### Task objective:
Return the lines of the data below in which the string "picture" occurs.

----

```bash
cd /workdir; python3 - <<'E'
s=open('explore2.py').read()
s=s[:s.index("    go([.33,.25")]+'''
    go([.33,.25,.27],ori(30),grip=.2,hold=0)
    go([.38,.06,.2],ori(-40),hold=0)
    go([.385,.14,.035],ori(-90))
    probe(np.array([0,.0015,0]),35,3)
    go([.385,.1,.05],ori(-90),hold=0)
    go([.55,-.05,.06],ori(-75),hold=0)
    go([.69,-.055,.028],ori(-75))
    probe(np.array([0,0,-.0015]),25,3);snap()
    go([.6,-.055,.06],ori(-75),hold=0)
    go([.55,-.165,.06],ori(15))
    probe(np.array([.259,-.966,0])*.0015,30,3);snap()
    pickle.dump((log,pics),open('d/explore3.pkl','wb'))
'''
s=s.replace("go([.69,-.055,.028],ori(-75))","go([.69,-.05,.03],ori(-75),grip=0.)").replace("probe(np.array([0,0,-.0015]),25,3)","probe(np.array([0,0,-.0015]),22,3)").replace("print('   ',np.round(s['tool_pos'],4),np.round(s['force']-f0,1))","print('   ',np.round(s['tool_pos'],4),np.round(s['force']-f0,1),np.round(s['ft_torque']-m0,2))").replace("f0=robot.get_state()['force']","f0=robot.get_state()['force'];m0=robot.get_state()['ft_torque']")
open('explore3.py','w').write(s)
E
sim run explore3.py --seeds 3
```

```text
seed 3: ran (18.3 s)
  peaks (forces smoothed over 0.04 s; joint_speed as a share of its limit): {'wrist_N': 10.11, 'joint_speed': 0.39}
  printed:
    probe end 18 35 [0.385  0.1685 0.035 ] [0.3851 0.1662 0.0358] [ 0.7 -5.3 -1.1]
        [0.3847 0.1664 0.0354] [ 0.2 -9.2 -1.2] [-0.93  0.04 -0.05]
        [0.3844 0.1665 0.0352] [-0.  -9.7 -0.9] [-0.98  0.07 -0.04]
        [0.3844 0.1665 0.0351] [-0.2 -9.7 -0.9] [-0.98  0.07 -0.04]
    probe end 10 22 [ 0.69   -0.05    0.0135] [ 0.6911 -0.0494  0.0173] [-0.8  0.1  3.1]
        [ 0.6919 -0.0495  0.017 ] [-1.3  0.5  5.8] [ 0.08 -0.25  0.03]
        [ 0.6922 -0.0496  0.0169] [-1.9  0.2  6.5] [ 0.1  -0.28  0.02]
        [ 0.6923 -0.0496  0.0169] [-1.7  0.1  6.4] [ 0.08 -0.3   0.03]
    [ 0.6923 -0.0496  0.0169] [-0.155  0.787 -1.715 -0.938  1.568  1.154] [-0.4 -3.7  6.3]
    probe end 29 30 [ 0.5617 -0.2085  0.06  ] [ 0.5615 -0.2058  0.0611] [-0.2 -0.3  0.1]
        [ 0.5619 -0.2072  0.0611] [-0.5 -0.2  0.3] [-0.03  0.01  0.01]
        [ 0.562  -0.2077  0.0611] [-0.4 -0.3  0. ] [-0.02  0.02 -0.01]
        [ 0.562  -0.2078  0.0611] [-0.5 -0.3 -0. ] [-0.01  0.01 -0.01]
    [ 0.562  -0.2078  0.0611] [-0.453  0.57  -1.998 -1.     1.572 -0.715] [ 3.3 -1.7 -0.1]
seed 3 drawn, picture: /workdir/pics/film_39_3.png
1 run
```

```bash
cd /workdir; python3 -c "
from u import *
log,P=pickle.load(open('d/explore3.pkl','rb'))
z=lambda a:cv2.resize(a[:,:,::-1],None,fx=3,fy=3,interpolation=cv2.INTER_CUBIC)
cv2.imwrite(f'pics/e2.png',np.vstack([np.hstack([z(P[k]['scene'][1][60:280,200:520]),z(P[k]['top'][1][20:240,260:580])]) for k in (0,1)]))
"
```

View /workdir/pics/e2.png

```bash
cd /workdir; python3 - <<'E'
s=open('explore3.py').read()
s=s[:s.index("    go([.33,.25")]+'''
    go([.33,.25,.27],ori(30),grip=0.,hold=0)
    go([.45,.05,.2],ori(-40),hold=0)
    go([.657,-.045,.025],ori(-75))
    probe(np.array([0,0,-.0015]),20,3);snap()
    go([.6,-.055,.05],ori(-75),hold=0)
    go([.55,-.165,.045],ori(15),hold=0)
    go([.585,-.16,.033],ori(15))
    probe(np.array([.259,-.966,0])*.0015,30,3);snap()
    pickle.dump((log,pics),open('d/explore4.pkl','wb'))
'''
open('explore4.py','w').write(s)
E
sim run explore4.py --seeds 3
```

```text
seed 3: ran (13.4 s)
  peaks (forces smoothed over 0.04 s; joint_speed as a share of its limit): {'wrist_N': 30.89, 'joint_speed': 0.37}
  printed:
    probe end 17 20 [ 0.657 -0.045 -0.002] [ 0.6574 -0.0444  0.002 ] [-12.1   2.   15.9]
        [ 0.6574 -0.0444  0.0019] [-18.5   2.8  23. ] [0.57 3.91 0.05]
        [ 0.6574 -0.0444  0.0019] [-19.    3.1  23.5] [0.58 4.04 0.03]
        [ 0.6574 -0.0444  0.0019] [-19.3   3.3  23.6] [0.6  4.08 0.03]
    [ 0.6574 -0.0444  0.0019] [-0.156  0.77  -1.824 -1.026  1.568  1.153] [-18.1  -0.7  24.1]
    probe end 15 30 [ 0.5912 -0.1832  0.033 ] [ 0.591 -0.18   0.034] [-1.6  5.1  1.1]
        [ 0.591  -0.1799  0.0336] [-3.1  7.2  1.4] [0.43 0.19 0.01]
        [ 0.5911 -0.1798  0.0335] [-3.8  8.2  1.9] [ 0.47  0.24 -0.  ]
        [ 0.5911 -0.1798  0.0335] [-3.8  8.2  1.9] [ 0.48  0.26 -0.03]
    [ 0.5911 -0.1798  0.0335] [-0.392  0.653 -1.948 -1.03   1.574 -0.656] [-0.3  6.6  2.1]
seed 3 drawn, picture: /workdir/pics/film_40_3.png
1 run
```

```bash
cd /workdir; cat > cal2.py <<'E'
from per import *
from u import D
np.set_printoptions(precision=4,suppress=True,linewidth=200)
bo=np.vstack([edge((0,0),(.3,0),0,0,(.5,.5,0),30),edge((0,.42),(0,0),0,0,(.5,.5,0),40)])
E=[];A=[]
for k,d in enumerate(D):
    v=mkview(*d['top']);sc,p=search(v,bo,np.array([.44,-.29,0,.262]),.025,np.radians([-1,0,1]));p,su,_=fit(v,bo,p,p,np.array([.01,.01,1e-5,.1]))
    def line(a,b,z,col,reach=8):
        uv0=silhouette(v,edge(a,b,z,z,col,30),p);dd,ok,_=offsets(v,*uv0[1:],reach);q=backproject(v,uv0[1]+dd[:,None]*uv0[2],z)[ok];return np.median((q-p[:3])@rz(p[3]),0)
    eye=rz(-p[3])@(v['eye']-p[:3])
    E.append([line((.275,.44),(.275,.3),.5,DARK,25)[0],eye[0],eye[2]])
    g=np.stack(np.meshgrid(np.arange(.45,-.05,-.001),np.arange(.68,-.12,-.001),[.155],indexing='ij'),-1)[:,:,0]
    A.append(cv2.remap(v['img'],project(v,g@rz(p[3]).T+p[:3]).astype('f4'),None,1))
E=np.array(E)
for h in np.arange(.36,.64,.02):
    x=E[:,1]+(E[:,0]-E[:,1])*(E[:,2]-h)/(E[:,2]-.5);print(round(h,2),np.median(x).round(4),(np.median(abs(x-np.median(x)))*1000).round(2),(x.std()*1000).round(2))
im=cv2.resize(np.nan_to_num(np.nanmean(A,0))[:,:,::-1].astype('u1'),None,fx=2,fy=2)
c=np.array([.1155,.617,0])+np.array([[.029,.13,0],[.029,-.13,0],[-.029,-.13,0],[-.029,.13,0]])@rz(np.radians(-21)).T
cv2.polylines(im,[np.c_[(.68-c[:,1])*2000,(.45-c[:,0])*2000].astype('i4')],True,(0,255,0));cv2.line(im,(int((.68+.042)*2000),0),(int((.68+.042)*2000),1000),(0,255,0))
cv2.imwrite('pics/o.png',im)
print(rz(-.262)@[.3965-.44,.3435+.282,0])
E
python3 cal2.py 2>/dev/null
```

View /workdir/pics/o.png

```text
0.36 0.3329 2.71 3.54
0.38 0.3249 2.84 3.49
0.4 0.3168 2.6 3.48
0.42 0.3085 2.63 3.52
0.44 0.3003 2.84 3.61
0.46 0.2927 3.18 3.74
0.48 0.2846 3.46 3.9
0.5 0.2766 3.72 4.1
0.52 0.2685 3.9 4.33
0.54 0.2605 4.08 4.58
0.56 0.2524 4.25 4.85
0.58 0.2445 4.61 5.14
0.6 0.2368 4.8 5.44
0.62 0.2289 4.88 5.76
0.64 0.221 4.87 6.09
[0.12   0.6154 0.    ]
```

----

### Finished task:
seed 3 drawn, picture: /workdir/pics/film_39_3.png
seed 3 drawn, picture: /workdir/pics/film_40_3.png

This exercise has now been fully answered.